We started at a small village of Vid where we were exploring the canals of Norin river. The typical boat of the region is called lađa and it is great and spacious for small groups.
Classic lađa transformed into a tourist boat as several local restaurants are taking guests to different places for lunches or even picking mandarin oranges this region is well known for.
Other typical vessel is trupica but it is very difficult to ride and only experienced locals are actually using it.
The canal of Norin river is quite scenic and with lots of reed typical for marshes. Neretva and all it’s tributaries is one of the last big marshes in this part of the World.
As soon as we moved away from the village, the birds started showing up. First, large flock of Common starling (čvorak in Croatian) started coming out of reed and trees. Silently. Just the noise of their many wings beating out of the reed making everything quite special and almost surreal under the dark and cloudy skies.
Many other species can be seen but we spent only about 40 minutes on the river and that was not nearly enough.
And then my “photographer’s dream” came true!

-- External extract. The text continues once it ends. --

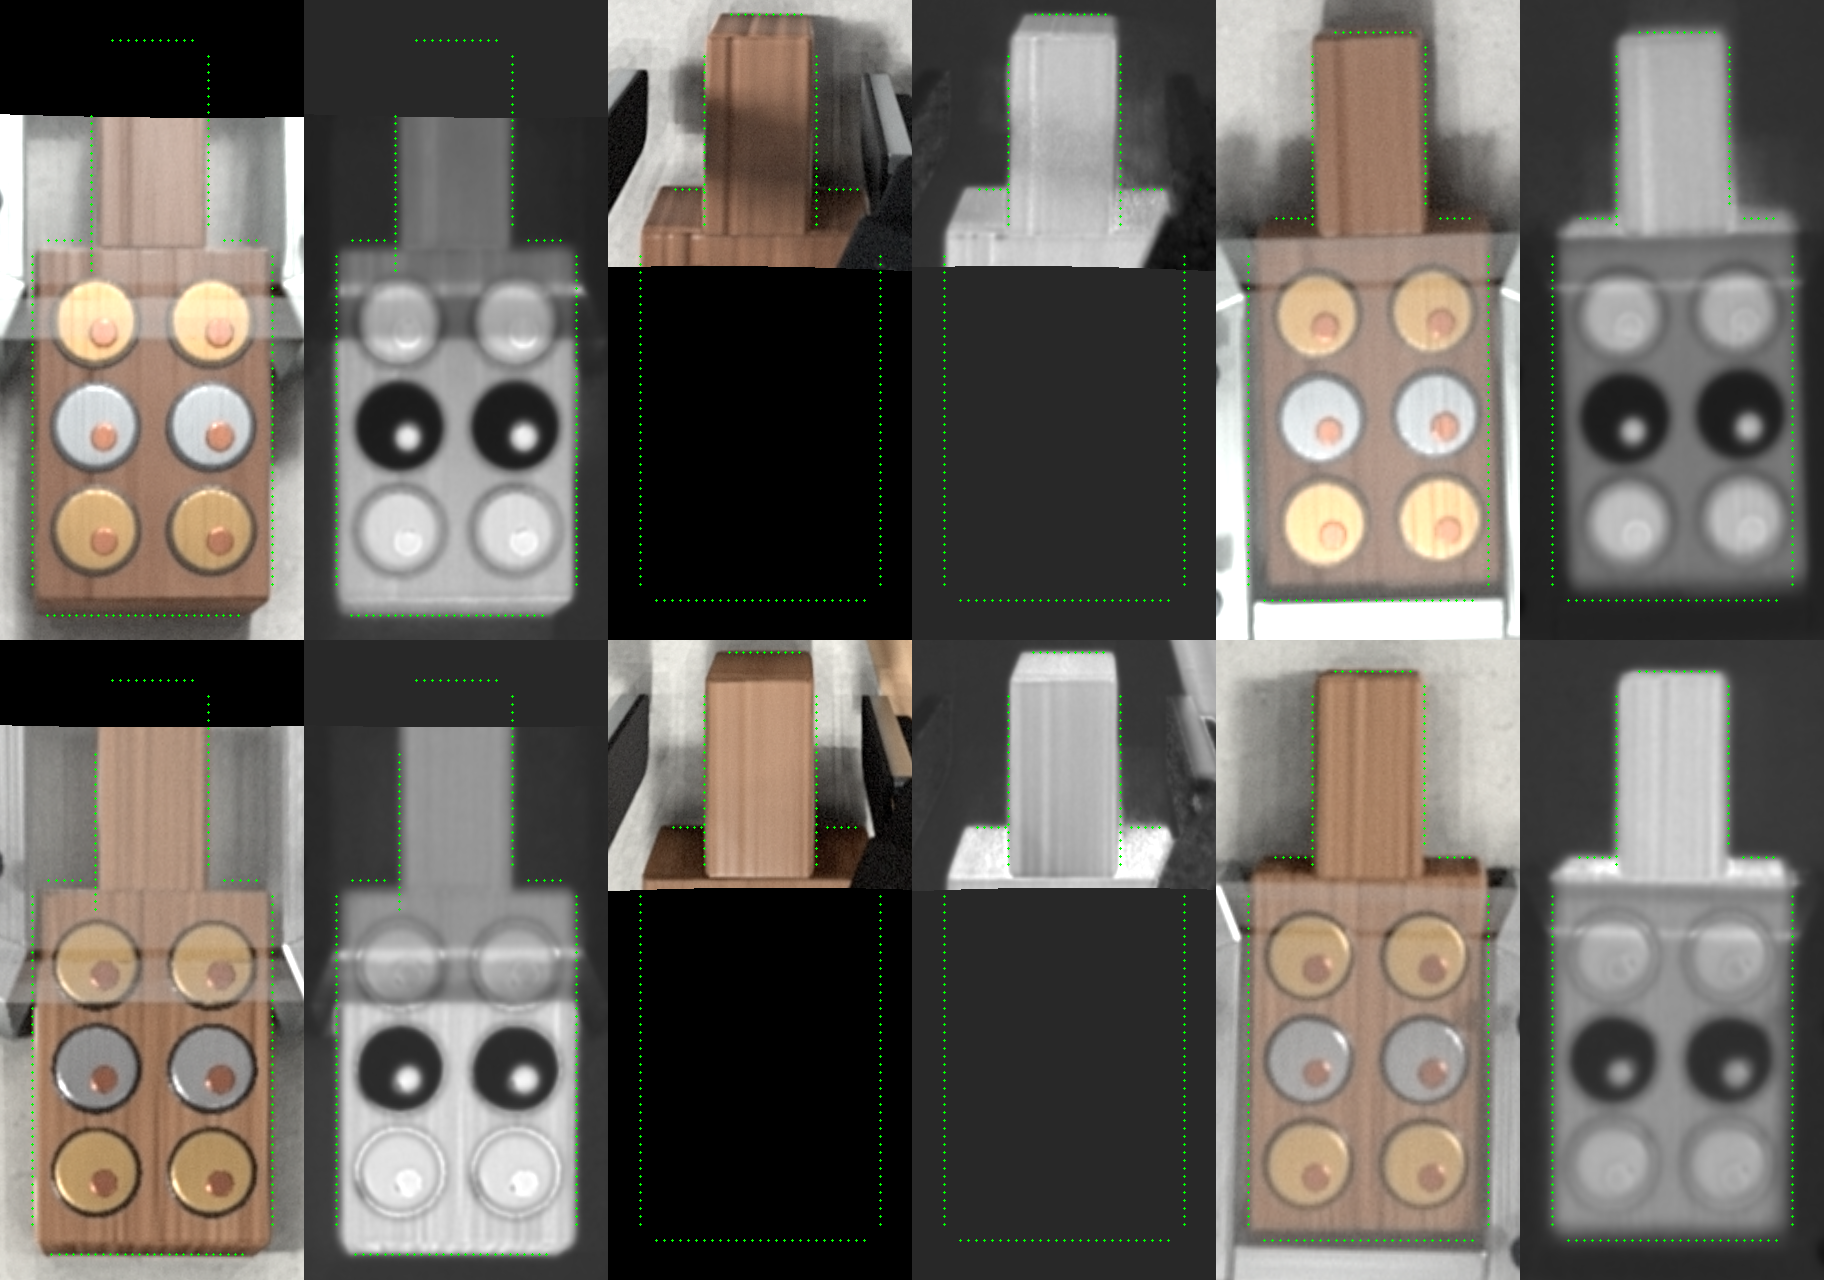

Finally I managed to shoot some usable photos of most beautiful Kingfisher.
Afterwards, we continued to the actual mouth of Neretva.
Views of Pelješac and the most eastern tip of Hvar island in the distance…
Metković is serious about their bird watching so they have just finished an impressive observatory overlooking one of the most interesting points.
But we continued to other side of the bay just to learn that there are other birders here and all the way from Germany.
More birds we have observed before returning to Metković
Although Metković itself is not much, the Natural History Museum of Metković is one of the finest in the country and one of the must visit spots if you love nature and animals!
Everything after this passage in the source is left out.